In early 2005 the Lord's Resistance Army (LRA), led by Joseph Kony, intensified operations in northern Uganda. While the group subsequently shifted its activities to neighbouring countries, 2005-2006 witnessed a resurgence in its activities; particularly in the Gulu and Kitgum districts of Uganda.

The LRA had fought an insurgency against the Government of Uganda for almost two decades, notably perpetrating atrocities against the civilian population of the north, including mass killings and mutilations. It relied on the abduction of children to create a fighting force; some of whom were as young as 8 years old. Once abducted from their homes, the LRA conditioned these children to become fighters, forcing them to kill their families and friends.

I traveled to northern Uganda in order to assess the role that small arms played in the conflict and the LRA's sources of weapon.
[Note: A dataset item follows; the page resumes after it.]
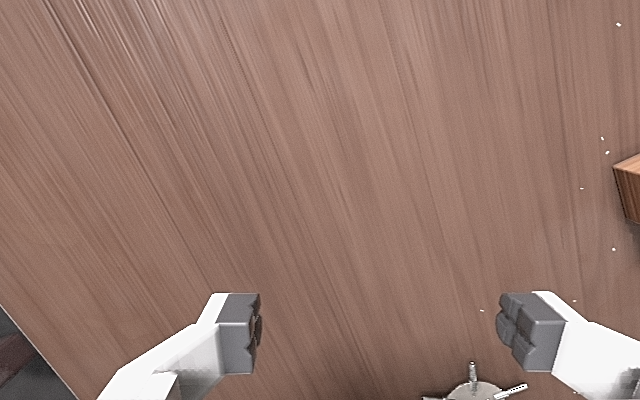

The research entailed  interviewing captured LRA fighters, including child combatants, in order to determine the LRA's acquisition, deployment and use of small arms and ammunition.

This was one of the most challenging of my field research assignments; primarily because of the suffering experienced by the people I interviewed; whether victims of attack by the LRA or the rank and file of the group.

I published my findings in a chapter of the 2006 Small Arms Survey Yearbook in addition to an analysis presented in the Journal of Civil Wars. These findings have been cited by a number of studies on Uganda's 'northern conflict'; primarily because they were the first to adopt a strategic, field-based appraisal of the LRA's acquisition, maintenance and use of weapons.

I have since advised a number of organizations, including United Nations agencies, on the LRA and the conflict in northern Uganda more generally.